For example, fully open it produces 4000 watt and half closed it is
2300 watts. Are there any mechanical or chemical engineers? Thank you

Heating of water or anything for that matter is a function of a
variable called the specific heat. Values for specific heats can be
located in any thermodynamics textbook or engineering handbook. The
science of heat study is often called calorimetry, which is where the
word calories comes from.

First some nomenclature

Kg=Kilograms=1000 grams
C= Centrigrade or Celsius temperature scale
M^3= Cubic Meters
KJ=Kilojoules=1000 J = measurement of energy
Q=Heat
K=Kelvin temperature scale
J=Joules=measurement of energy
Cp=Specific Heat
1 Watt=1 J/sec.

Step one
The equation to calculate heat is quite simple

Q=M*Cp*delta T

The heat, represented by Q, required to increase the temperature of a
material is a funtion of the mass of the material, for simplicity
I'll use the metric value of mass, Kg. The density of water at 20
degees centigrade is 996 Kg/M^3. According to my conversion chart 1
liter of liquid is approximately 0.001 M^3. , Multiplying the volume
you have in liters by 0.001 will convert the volume from liters to
cubic meters (M^3). Multiply this by the density and you will have
the mass of the volume in question.

Step two

Find the specific heat of the material you are dealing with. In this
case the specific heat of water at 1 atmosphere and 27 degrees
celsius is 4.179 KJ/Kg*K.

Step three

Determine the final temperature and convert this to degrees Kelvin.
This is done by adding 273.15 to the degree celsius value.

If you start at room temperature, 20 degrees celcius, and wish to
boil water, 100 degrees celcius, the difference ( delta T ) in
temperature is 100-20 or 80 degrees celcius. Add 273.15 to this
value and you have 353.15 K. Kelvin is the absolute temperature
scale and it is very rarely referred to as degrees Kelvin, most just
refer to it as Kelvin.

Step four

If you examine the specific heat value and more importantly the units
associated with it, the next step is self explainatory. Multiply the
specific heat by the temperature value and the mass value and you
will end up with a value of heat energy required in KJ. In this case
the Kg will cancel out and the K will cancel out leaving you with the
value for energy, KJ.

A note of caution.............

Not all engineering textbooks or engineering handbooks are equal, in
most cases the values for the specific heat may be stated in
different units. The same is true for the units of density. One of
the first fundemental principals of engineering is to watch your
units!

What remains true are these simple facts:

Density will always be reported as a mass divided by a volume

Specific heat will always be reported as a unit of energy divided by
a mass and a temperature value.

For us in the states it is even more difficult because the unit of
mass is not the pound, or Kg, but the slug and that requires another
iteration to determine the correct answer. When in doubt use the
metric values, as this will make things easier when you determine the
wattage.

Another issue here is heat loss.
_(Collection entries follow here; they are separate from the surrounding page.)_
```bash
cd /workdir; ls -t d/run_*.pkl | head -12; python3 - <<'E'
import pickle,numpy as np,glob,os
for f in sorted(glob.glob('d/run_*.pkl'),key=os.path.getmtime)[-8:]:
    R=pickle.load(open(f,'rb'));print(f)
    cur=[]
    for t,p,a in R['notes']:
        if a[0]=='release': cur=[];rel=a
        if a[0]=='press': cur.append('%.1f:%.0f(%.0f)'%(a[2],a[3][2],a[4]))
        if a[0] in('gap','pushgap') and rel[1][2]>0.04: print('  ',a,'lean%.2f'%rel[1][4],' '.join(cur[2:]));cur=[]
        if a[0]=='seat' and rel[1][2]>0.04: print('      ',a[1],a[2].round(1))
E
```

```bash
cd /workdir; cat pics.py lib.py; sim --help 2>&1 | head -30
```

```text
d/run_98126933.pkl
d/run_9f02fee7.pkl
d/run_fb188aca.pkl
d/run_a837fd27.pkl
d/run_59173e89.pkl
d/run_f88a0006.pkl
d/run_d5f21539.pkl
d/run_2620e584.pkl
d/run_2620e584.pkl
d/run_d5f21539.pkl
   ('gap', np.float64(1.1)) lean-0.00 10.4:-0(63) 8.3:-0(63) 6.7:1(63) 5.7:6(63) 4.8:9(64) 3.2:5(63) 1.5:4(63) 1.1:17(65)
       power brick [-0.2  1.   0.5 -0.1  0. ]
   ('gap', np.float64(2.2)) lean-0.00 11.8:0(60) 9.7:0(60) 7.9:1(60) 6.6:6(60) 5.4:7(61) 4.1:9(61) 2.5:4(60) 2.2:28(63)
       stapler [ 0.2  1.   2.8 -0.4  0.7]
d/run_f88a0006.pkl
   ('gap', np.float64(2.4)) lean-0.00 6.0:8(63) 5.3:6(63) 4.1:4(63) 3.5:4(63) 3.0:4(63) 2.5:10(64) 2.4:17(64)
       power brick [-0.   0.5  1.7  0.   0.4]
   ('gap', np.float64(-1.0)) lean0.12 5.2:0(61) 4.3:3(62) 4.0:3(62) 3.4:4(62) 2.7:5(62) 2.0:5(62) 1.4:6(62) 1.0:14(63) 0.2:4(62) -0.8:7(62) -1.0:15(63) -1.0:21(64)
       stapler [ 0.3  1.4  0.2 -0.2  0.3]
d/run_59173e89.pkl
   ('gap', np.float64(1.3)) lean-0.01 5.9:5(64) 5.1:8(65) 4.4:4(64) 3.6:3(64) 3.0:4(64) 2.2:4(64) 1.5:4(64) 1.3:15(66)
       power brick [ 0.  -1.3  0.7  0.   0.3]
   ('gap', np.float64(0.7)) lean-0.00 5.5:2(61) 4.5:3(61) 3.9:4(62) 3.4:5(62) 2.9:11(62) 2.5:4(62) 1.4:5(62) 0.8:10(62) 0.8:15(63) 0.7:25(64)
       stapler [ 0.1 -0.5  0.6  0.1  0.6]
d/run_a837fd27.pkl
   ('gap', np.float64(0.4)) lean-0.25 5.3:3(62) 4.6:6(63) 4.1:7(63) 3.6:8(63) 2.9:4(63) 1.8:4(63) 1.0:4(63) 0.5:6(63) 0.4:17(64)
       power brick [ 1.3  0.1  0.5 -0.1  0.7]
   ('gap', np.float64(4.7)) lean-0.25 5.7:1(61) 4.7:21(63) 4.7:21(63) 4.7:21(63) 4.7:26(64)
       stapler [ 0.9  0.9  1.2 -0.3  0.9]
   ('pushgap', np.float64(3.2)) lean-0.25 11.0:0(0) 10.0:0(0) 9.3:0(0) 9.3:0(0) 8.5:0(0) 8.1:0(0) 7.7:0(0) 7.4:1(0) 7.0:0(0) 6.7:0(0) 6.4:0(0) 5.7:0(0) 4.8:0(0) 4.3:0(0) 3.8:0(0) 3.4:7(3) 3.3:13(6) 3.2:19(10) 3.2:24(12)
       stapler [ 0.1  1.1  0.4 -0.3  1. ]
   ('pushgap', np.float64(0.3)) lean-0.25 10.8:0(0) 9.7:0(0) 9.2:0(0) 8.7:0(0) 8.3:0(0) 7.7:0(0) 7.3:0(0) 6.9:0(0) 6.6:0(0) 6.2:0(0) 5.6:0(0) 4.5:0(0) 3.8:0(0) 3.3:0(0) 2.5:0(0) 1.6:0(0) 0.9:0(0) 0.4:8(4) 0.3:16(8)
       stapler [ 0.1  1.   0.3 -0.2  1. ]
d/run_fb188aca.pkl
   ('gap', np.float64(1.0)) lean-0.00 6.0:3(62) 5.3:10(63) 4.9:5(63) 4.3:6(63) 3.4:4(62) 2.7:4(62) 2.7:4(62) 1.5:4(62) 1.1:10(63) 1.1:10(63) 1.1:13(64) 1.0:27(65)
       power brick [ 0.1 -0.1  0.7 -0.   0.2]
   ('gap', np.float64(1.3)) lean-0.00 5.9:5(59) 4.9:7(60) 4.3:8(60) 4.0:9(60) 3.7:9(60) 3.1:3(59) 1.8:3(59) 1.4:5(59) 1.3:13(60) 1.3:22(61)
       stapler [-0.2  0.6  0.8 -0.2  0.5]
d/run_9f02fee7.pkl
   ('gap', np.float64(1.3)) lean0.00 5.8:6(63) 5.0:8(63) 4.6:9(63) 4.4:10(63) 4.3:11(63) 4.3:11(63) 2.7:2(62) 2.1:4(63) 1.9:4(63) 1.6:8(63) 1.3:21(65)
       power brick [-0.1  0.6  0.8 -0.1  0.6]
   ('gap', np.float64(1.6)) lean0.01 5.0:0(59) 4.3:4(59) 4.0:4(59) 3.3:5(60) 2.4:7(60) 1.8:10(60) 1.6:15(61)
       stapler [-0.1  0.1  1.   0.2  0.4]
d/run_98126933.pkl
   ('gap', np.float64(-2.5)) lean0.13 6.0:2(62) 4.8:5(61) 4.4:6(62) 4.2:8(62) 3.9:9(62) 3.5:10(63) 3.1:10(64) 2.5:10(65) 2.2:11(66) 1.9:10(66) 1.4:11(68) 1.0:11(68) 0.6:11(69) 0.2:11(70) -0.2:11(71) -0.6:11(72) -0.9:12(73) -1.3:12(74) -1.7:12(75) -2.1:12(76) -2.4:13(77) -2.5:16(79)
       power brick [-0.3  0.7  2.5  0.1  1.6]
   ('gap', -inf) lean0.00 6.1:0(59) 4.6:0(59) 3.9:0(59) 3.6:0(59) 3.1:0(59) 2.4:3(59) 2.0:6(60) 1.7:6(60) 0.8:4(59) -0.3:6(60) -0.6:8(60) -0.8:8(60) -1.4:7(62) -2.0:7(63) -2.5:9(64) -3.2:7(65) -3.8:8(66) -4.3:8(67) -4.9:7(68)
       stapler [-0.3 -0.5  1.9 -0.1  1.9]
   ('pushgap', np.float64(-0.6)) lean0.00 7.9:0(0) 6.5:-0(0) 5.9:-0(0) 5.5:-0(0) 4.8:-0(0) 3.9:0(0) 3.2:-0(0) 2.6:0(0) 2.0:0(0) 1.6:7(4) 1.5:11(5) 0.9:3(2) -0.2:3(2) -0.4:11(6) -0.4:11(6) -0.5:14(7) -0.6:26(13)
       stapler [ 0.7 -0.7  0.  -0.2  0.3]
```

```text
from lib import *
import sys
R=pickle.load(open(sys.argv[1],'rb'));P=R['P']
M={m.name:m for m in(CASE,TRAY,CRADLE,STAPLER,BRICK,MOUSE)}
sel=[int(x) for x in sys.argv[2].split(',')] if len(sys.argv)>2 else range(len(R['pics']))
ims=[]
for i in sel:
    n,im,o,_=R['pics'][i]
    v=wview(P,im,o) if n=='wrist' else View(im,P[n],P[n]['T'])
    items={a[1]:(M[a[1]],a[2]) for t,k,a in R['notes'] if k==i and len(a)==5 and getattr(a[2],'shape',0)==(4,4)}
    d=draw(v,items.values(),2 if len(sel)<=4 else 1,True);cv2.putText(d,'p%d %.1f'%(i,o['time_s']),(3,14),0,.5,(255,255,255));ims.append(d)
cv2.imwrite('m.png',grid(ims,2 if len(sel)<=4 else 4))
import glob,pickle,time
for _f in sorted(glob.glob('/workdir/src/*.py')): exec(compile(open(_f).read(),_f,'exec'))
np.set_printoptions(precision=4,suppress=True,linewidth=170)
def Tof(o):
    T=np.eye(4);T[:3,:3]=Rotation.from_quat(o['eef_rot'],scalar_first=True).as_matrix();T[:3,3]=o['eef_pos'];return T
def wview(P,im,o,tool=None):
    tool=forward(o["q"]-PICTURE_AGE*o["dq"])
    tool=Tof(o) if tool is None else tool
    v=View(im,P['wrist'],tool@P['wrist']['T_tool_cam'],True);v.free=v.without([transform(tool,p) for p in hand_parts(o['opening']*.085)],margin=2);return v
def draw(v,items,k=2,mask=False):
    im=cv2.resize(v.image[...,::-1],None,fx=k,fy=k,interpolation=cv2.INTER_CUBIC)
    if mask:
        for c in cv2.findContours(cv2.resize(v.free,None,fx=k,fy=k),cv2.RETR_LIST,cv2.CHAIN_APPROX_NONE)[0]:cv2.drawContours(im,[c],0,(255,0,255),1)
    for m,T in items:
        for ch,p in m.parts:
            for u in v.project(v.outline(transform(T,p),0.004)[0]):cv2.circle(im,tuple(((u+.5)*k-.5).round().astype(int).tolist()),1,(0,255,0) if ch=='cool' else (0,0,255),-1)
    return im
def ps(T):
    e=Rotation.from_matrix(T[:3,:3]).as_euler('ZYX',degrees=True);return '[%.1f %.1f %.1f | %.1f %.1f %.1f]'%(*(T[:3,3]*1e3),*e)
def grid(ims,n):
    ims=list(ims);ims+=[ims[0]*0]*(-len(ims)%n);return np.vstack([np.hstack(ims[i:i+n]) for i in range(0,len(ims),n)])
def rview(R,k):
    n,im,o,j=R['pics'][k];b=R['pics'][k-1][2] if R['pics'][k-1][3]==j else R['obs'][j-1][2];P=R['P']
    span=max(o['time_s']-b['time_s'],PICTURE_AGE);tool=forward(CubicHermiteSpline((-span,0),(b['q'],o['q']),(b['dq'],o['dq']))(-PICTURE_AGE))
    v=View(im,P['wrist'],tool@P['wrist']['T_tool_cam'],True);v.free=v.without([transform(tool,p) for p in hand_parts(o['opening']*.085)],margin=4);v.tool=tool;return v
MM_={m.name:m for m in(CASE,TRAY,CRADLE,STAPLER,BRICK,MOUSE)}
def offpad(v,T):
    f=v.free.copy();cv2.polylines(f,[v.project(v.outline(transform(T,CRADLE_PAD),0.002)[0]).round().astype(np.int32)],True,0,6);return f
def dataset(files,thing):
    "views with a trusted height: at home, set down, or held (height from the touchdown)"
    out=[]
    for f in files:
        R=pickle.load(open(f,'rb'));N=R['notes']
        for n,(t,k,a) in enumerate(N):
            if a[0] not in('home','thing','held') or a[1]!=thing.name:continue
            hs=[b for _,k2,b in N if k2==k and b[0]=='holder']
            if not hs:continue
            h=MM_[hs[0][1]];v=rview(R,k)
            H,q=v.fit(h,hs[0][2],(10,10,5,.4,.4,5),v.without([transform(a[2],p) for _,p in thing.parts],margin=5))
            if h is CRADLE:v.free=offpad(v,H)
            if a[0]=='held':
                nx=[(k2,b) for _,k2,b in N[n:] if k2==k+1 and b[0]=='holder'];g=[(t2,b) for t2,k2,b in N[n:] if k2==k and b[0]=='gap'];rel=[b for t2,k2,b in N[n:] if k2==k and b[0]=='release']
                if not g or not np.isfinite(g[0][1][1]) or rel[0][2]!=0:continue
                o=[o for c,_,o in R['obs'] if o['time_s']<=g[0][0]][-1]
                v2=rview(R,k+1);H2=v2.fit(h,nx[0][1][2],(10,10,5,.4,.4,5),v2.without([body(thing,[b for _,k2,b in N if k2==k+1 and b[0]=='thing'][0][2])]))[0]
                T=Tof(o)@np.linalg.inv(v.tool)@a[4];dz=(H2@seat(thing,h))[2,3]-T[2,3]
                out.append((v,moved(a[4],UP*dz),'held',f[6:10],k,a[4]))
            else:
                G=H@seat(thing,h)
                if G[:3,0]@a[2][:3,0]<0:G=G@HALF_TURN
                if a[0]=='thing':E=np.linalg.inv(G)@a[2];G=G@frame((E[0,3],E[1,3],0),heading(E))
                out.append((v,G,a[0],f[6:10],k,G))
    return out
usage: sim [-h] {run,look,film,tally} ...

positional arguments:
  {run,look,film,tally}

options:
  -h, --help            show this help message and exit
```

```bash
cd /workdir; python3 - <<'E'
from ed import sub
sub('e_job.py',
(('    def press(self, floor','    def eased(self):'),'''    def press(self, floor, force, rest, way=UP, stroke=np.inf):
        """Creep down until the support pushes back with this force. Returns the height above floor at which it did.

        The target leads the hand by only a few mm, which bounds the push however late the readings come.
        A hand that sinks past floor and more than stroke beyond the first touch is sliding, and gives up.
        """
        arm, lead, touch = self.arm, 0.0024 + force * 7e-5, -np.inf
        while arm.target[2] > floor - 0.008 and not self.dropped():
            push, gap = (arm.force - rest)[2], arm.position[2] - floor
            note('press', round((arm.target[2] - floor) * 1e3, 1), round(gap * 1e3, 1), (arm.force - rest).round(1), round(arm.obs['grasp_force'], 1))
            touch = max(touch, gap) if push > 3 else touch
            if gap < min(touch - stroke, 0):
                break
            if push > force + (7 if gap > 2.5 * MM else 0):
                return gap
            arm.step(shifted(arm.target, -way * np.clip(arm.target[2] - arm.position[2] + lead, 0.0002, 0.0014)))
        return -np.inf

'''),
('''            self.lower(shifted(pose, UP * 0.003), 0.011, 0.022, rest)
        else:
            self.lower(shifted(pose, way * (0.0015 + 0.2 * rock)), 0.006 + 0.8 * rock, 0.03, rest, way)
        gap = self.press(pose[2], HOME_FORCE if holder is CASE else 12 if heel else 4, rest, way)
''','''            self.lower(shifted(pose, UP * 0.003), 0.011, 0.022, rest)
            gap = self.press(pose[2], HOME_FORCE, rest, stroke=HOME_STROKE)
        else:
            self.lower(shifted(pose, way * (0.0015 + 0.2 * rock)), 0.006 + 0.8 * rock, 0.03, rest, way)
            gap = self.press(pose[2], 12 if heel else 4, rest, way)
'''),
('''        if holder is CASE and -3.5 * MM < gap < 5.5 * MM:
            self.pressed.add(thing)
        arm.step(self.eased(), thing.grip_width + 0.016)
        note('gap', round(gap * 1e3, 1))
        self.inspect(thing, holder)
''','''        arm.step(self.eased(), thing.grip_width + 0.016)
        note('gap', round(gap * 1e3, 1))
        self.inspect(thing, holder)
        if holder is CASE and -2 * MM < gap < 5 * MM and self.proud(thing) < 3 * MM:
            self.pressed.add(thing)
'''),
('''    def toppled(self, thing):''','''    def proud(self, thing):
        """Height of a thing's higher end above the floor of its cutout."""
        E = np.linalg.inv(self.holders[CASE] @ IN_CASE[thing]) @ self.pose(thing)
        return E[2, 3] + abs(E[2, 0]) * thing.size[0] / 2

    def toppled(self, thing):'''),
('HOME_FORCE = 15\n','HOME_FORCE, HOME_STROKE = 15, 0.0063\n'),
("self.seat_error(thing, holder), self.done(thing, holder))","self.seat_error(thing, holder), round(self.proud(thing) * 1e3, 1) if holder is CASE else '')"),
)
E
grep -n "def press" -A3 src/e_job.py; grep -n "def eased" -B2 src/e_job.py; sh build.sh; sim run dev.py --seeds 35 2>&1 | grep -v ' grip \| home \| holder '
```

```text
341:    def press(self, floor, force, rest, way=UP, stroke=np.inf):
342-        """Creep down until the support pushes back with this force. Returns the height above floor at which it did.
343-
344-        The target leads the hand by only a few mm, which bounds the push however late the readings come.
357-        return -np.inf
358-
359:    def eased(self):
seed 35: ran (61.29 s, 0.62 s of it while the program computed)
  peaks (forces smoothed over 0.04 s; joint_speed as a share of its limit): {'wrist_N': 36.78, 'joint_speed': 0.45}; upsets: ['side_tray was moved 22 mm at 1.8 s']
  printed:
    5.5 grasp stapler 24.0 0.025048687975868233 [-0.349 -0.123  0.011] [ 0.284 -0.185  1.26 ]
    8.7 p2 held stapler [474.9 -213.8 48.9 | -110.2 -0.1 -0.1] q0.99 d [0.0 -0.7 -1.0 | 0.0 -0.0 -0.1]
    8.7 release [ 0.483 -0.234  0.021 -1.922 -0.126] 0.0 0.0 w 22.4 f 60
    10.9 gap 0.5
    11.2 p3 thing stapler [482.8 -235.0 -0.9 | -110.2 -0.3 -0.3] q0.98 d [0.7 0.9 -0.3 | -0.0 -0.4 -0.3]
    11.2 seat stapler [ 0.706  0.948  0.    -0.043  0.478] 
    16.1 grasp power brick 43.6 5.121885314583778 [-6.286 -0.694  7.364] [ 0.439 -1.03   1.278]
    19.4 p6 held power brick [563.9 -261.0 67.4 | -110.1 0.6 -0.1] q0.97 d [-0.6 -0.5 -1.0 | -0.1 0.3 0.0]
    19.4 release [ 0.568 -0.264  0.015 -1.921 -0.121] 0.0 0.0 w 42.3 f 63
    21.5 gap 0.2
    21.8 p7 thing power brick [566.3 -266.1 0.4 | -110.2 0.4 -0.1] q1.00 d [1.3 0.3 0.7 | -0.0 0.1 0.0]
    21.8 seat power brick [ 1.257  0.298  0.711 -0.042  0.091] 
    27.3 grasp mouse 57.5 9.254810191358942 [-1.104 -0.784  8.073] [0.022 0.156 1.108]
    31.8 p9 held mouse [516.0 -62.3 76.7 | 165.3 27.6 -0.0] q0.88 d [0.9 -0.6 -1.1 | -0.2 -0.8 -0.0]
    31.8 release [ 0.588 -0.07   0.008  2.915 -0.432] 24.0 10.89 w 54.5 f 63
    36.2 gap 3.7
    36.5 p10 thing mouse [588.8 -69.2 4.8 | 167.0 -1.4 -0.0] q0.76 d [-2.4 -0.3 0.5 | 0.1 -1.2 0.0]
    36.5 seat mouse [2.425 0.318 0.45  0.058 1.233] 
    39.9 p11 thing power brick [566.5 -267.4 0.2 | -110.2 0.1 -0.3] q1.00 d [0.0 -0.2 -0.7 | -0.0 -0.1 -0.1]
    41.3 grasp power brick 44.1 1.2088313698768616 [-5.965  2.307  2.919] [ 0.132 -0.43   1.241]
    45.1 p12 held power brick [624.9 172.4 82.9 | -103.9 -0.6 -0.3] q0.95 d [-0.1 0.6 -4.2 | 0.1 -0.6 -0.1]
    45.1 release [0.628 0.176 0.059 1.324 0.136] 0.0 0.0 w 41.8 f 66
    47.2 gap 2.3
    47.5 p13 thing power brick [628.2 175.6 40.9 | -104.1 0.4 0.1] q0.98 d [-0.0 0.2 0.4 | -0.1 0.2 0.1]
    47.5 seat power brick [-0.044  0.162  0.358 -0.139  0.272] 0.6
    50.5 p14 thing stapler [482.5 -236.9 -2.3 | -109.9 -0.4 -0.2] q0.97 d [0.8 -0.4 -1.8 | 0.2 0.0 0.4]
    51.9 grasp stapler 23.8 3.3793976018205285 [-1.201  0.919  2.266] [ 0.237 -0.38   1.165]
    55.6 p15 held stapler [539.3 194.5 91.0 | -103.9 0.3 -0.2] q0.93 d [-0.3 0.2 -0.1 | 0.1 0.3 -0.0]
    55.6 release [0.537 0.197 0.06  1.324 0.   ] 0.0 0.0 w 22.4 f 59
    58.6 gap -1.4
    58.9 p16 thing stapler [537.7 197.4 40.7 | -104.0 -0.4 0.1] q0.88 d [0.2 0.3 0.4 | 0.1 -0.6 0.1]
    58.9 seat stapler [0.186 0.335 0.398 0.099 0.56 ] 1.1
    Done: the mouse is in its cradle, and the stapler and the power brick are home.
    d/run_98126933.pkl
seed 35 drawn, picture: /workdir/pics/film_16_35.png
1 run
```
I have not taken into account heat
loss during heating and this can be substantial. Heat loss
calculations are not that easy to calculate and many published
formulas for heat loss are based on empirically derived test data.
Each situation will be different. Heat loss is also a specialized
area of Mechanical Engineering referred to as Heat Transfer and it is
a upper level engineering course in most curiculums.

There is also another factor involved here and that is the
temperature rise of the heating vessel. Copper is an excellent
conductor of heat and this will have to heat up prior to the water
heating up. If you use an immersion heater that negates this effect
somewhat as the heater is in direct contact with the liquid and the
liquid will heat up first. If your using an open burner then the
vessel will have to reach temperature first.

What I have posted here is a very basic outline of entry level
thermodyamics. You do not need to be a Mechanical Engineer like
myself to do this stuff, all you need is the basics. Pick up a good
reference textbook on Thermodynamics or an Engineering handbook and
have at it. What you want to focus on is the discussion of specific
heat calculations.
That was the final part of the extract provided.